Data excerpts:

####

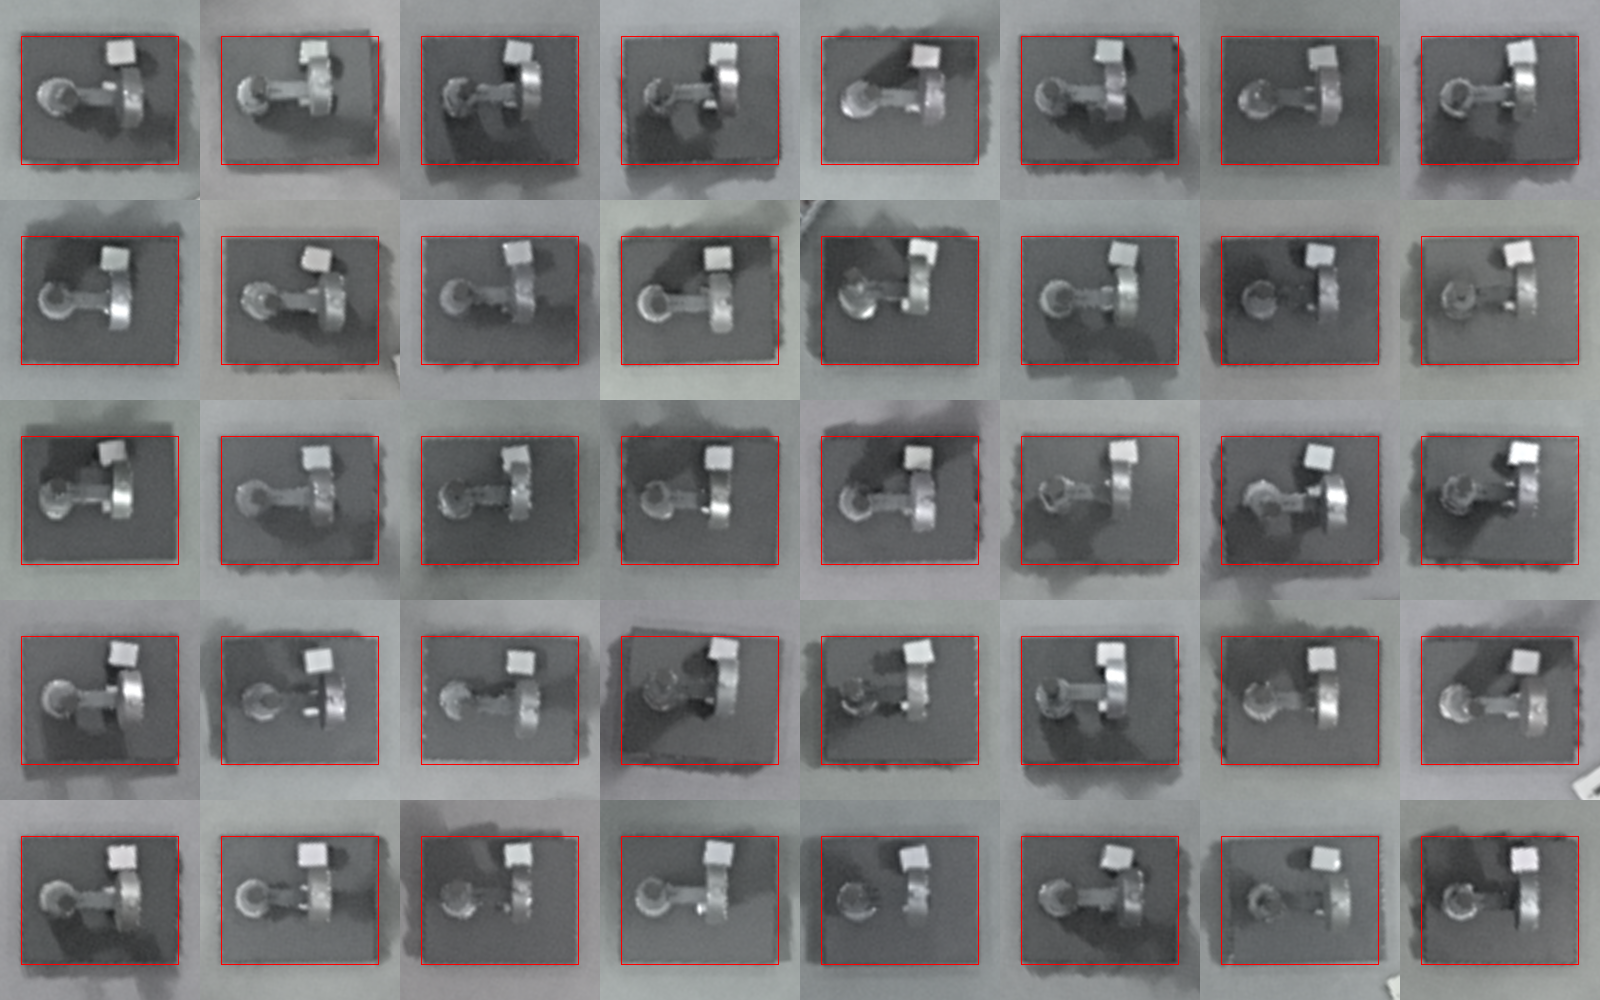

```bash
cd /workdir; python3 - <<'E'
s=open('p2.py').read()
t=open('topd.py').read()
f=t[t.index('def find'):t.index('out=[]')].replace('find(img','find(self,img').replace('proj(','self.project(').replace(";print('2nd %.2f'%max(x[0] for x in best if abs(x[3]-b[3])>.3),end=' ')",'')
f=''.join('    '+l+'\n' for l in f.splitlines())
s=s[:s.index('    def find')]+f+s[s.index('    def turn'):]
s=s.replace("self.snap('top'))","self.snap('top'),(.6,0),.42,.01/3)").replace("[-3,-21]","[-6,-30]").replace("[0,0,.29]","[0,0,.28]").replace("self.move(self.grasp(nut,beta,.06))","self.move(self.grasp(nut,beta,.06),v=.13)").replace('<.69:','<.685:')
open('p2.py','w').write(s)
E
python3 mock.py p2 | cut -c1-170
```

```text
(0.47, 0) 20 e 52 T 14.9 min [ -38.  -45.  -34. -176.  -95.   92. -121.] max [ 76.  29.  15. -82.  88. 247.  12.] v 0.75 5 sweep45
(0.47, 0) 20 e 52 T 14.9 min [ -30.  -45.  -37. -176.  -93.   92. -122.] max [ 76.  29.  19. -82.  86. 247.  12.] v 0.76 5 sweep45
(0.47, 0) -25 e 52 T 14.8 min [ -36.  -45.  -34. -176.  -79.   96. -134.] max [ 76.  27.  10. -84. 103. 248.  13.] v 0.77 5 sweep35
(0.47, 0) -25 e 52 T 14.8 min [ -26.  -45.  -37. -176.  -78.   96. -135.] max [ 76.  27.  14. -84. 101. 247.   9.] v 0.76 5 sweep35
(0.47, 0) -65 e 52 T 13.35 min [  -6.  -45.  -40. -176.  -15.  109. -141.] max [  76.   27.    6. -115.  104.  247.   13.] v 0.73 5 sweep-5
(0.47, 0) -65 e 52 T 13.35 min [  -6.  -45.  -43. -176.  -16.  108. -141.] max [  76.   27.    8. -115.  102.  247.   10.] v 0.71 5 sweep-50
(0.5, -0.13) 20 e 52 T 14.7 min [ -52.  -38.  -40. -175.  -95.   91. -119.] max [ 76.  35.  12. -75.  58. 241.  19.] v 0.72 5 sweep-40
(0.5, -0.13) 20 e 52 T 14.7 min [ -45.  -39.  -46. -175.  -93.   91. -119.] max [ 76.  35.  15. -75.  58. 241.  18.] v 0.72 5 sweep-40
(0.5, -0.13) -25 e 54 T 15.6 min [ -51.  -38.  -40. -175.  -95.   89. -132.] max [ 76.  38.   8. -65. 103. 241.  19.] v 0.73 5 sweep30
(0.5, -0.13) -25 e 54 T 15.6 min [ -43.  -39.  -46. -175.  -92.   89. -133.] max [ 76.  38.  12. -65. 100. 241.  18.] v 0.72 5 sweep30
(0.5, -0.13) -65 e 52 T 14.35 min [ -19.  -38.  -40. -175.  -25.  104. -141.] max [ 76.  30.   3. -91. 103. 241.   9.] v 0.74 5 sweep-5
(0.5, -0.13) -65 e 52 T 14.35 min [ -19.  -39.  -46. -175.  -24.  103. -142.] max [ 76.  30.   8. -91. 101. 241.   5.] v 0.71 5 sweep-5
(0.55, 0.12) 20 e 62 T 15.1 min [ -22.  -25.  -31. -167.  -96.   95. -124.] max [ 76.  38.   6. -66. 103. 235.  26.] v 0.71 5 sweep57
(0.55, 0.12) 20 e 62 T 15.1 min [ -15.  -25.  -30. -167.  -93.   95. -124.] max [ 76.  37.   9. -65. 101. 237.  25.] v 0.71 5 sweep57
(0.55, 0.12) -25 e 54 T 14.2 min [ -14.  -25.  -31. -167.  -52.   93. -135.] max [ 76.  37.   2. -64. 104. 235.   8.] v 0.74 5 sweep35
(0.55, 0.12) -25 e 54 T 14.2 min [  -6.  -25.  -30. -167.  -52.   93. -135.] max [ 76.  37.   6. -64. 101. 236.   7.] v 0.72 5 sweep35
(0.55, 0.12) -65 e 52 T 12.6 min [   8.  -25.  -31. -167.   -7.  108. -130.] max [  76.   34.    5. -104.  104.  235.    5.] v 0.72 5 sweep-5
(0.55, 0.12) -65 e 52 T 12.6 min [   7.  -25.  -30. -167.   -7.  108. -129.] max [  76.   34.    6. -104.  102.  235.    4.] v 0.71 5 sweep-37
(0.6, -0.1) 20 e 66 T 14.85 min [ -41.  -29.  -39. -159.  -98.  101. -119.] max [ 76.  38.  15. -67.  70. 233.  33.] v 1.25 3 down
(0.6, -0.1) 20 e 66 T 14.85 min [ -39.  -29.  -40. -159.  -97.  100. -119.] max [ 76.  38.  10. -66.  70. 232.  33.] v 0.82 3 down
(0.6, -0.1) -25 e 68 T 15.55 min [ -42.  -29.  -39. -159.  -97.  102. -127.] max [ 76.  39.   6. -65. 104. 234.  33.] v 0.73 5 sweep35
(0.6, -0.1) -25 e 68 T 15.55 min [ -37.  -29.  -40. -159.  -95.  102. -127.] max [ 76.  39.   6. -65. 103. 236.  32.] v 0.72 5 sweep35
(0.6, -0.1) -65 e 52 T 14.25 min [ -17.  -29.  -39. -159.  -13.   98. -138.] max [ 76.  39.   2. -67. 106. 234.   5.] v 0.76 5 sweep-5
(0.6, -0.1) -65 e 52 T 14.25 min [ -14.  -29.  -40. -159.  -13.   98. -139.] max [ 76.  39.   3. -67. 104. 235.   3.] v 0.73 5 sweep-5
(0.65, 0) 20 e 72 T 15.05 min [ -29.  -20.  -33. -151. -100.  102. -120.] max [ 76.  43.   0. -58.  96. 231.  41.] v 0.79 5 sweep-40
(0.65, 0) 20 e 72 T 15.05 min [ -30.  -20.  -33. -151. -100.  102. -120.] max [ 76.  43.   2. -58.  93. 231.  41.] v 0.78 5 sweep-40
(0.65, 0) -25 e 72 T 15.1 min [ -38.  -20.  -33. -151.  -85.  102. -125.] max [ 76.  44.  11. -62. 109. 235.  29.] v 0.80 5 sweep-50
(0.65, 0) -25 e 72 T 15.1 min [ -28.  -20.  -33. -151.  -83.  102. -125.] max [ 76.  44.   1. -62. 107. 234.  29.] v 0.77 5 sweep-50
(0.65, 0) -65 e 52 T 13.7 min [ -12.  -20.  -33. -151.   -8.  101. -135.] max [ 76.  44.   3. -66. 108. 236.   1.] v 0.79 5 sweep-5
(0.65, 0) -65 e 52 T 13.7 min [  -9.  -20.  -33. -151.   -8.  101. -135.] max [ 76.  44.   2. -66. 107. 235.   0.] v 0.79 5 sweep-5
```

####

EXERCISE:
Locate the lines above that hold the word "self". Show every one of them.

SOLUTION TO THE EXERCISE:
f=t[t.index('def find'):t.index('out=[]')].replace('find(img','find(self,img').replace('proj(','self.project(').replace(";print('2nd %.2f'%max(x[0] for x in best if abs(x[3]-b[3])>.3),end=' ')",'')
s=s.replace("self.snap('top'))","self.snap('top'),(.6,0),.42,.01/3)").replace("[-3,-21]","[-6,-30]").replace("[0,0,.29]","[0,0,.28]").replace("self.move(self.grasp(nut,beta,.06))","self.move(self.grasp(nut,beta,.06),v=.13)").replace('<.69:','<.685:')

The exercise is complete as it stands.